The main character, Hawk, is a 19-year-old healer who, in partnership with the older healer Joe, runs a camp for troubled youth on a wilderness island. Every night the young people get together, sit around the fire and tell stories of their backgrounds and their problems. ‘We’re going to be talking about bullying, substance abuse, racism, maybe even suicide,’ explains Mulligan.
‘But it will take an Aboriginal spirit type approach with lessons – it solves problems from an Aboriginal philosophical point of view.’ For example, an episode on bullying will include an elder speaking on the subject of abuse of power.
‘Joe is a wise one because he understands the culture of the people. Hawk is from a poor reserve, he never grew up with their culture. He was lost in an abyss for a long time, he had substance abuse issues of his own and was almost gone ’til he met Joe, who counseled him back to sobriety. He was inspired by Joe and that’s how the whole camp came about. Hawk goes on a vision quest, and while on it gets the vision for his camp.’
The one-hour pilot will tell Hawk’s story: structured around Hawk’s vision quest, the episode includes flashbacks taking him up to the present.
The idea for Hawk was spun off from an earlier, Blizzard-winning, educational series from Chikak called JCR The Sharing Circle. Essentially a series of classroom materials, JCR consisted of 12 four- or five-minute vignettes done for the Junior Canadian Rangers, an organization like the Boy Scouts specifically for kids in the North. Designed for use in communities north of 60, the emphasis was on indigenous kids’ problems.

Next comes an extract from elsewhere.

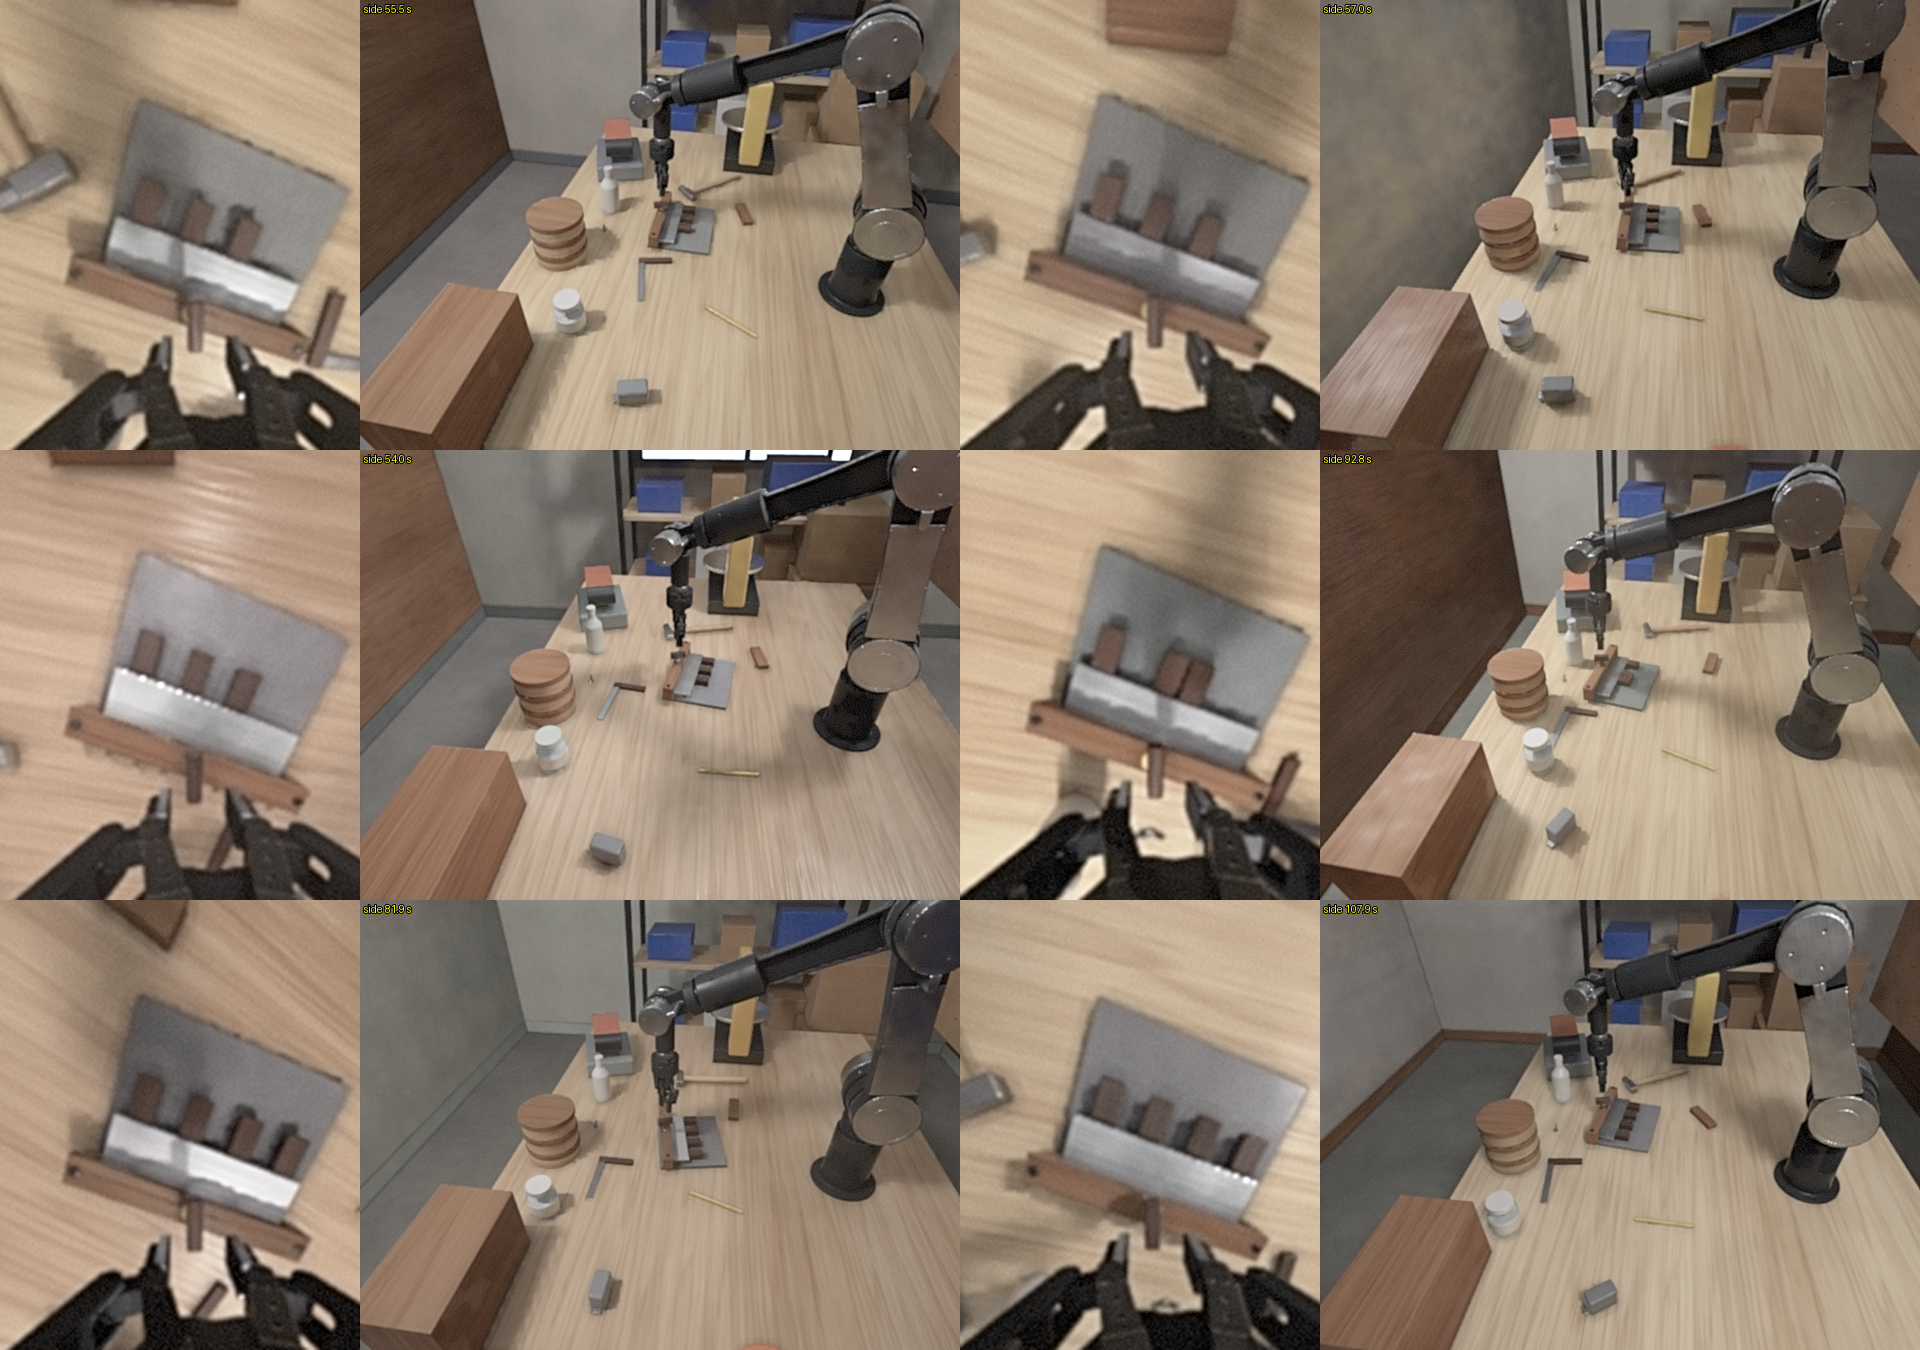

‘The vignettes themselves were designed to accompany a workbook, so the premise was that you watched the vignettes and then worked through the problem with the group,’ explains Mulligan.
And kids with some insight from personal experience into the problems raised were able to talk about them in the Sharing Circle. ‘It was hugely successful in the Northern community. The series was such a success that it inspired me to develop it into a series,’ Mulligan says.
Unlike that series, Hawk is more character-based and sees issues resolved in the half-hour. Linked stories can be told that show opposing sides of the same story and help to cut costs. Rather than a new cast being sourced for every individual episode, for example, one tactic is to include a group of characters for a number of episodes.
‘We’re going to have a core group that’s there all the time, and then segment the episodes into blocks – one four-episode block might be about a group of ex-gang members who come to the island. We can cause problems among them and then as each reviews their story we can show different sides of the story. There are lots of ways to save money and keep it interesting,’ she says.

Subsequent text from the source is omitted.